いずれの病気も発症しなかった人々の中程度以上の身体活動による1日平均のエネルギー消費量は1キログラムあたり1.22キロジュールであったのに対し、認知症を発症した人々は0.85キロジュール、睡眠障害を発症した人々では0.95キロジュールという結果でした。

そのほか脳卒中を発症した人々では1.02キロジュール、うつ病を発症した人々では1.08キロジュール、不安障害を発症した人々では1.10キロジュールでした。座っている時間が長いほど、いずれかの病気を発症するリスクが高くなり、座っている時間が最も短い人よりも5%から54%も増加します。
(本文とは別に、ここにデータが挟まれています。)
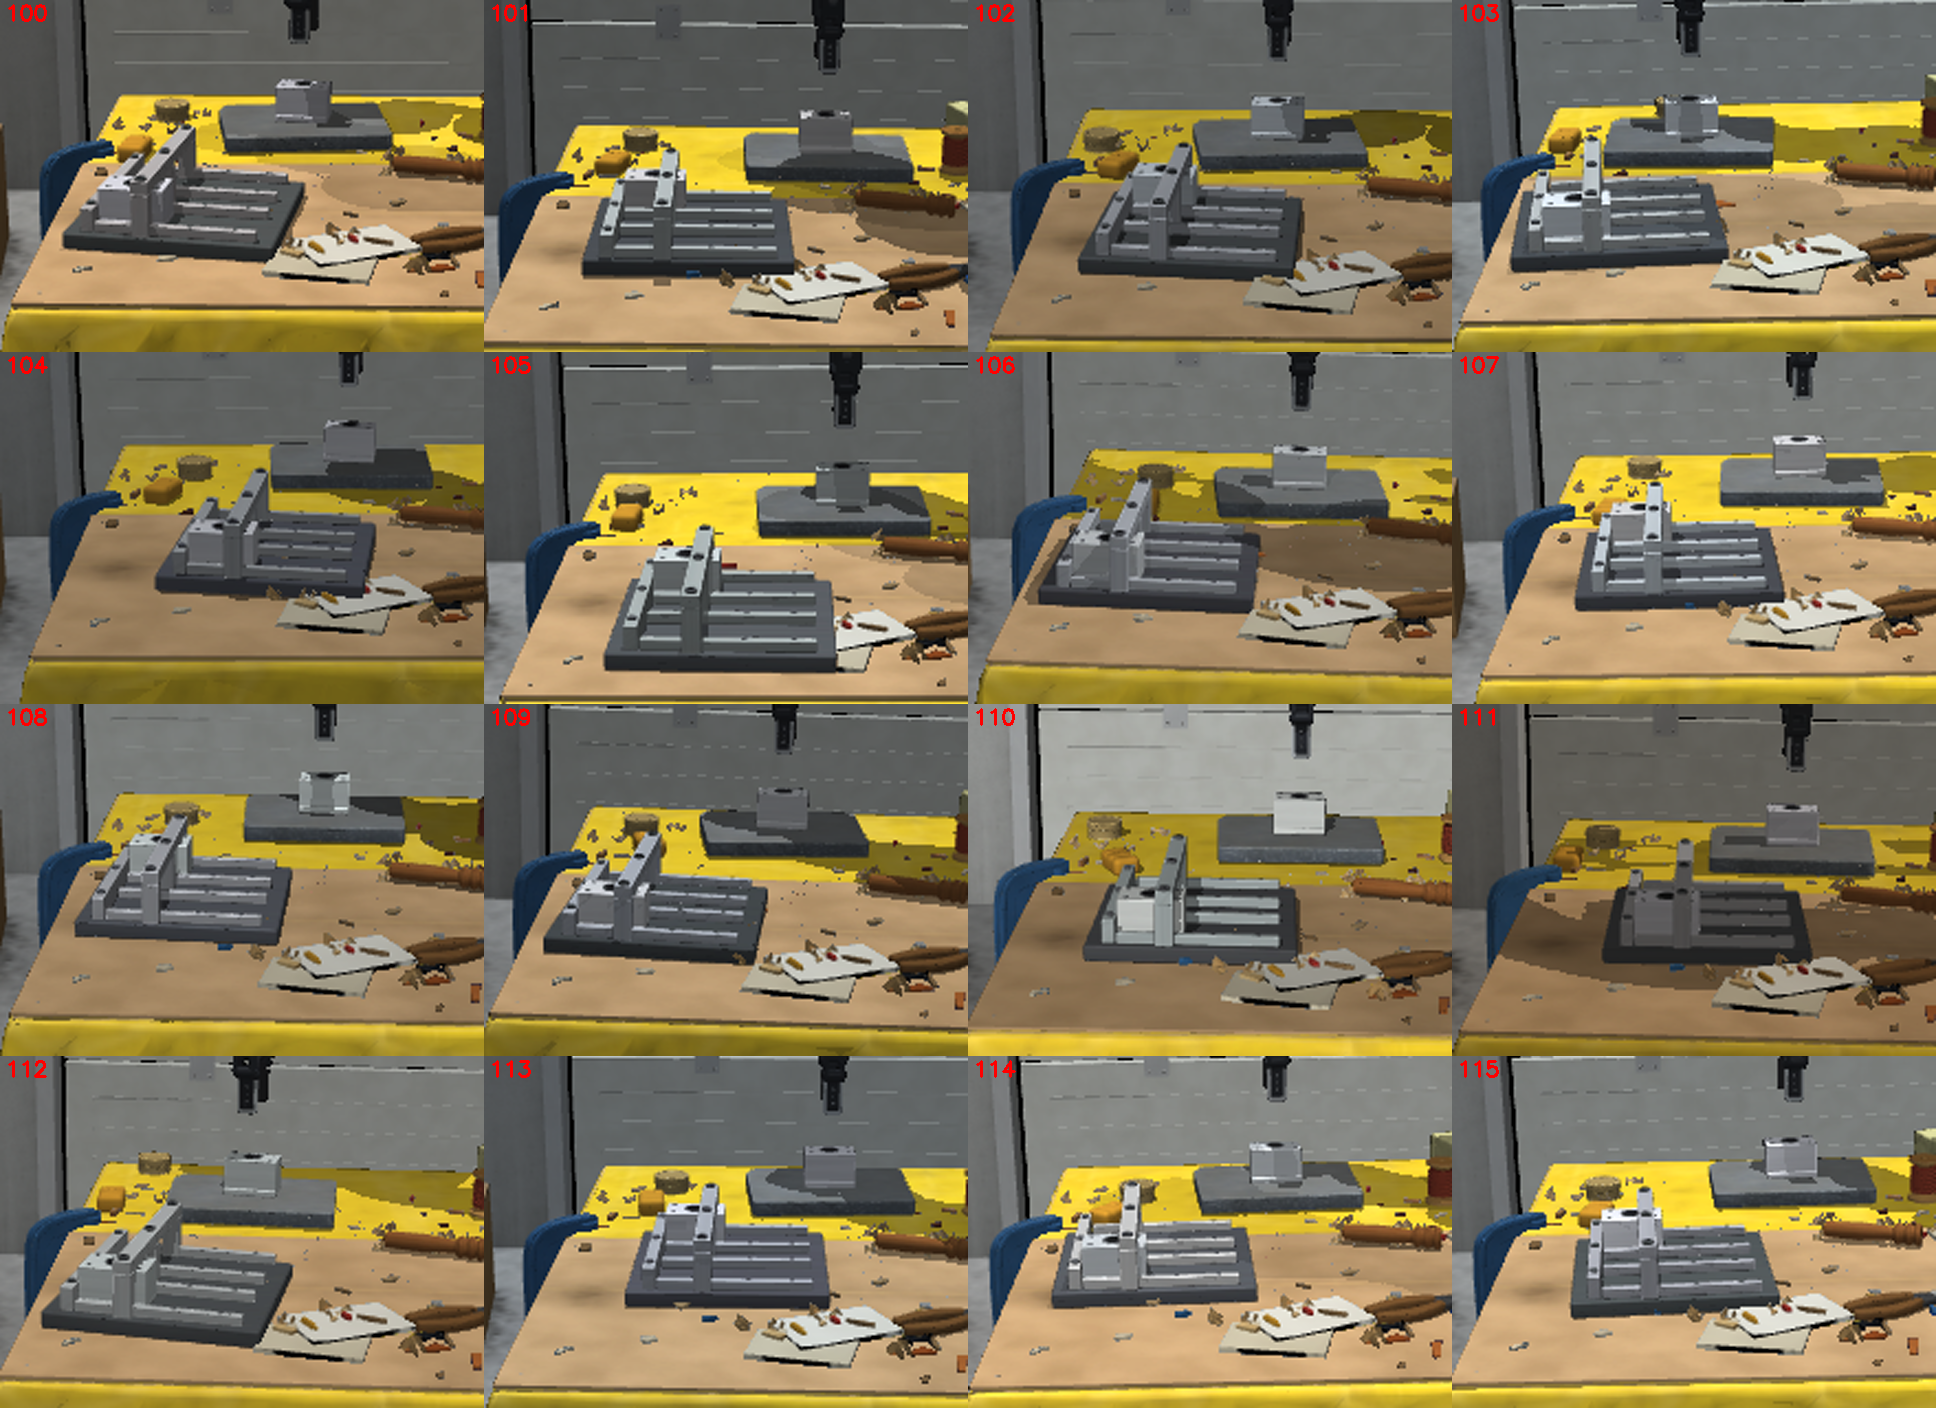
これまでの研究の中には、参加者自身の活動レベルを報告してもらうものもありましたが、今回は標本数が多く、活動レベルを客観的に測定できる機器を使用しているため、この結果はリスク要因の評価や、これらの疾患の発症を防ぐための介入策の開発に影響を及ぼすだろうと研究者は述べています。
人々にライフスタイルの変化を促すことで、将来的にこれらの疾患の負担を軽減できる可能性があると考えられます。座っている時間が長く運動不足の人は、生活のなかに運動を取り入れることで、睡眠不足感の軽減や質の向上を感じられる可能性は高いと言えるでしょう。

ただ、運動しなさいと言われても、なかなか長続きしません。継続するためには運動としてではなく、例えば自転車通勤とか、毎日の買い物を少し遠いスーパーまで自転車で出かけるといった形で習慣にしてしまうのが有効です。その点でも、自転車での移動は有効と言えると思います。
疲れてぐっすり眠るというのではありません。3METは徒歩で20分程度、6METは自転車で10分程度です。毎日出かける場所へ自転車で10分なら続けやすいでしょう。それだけのことで睡眠不足感や睡眠の質が向上するなら、やってみようという人は多いのではないでしょうか。
もちろん10分移動すれば大丈夫ということではありません。こうした研究はリスクと確率の話ですから、必ず成果が上がるわけではありません。個人差もあるでしょう。でも、自転車に乗り始めれば楽しいので、もっと時間も伸びるはずです。寝不足感が緩和するか、試してみる価値はありそうです。
◇ 日々の雑感 ◇
ガザ停戦でもアメリカのハマスとの異例の直接交渉にイスラエルが反発、不協和音が生じています。当事者より前に出て取引するのがトランプ大統領の流儀なんでしょうが、ウクライナもガザも果たしてうまくいくのでしょうか。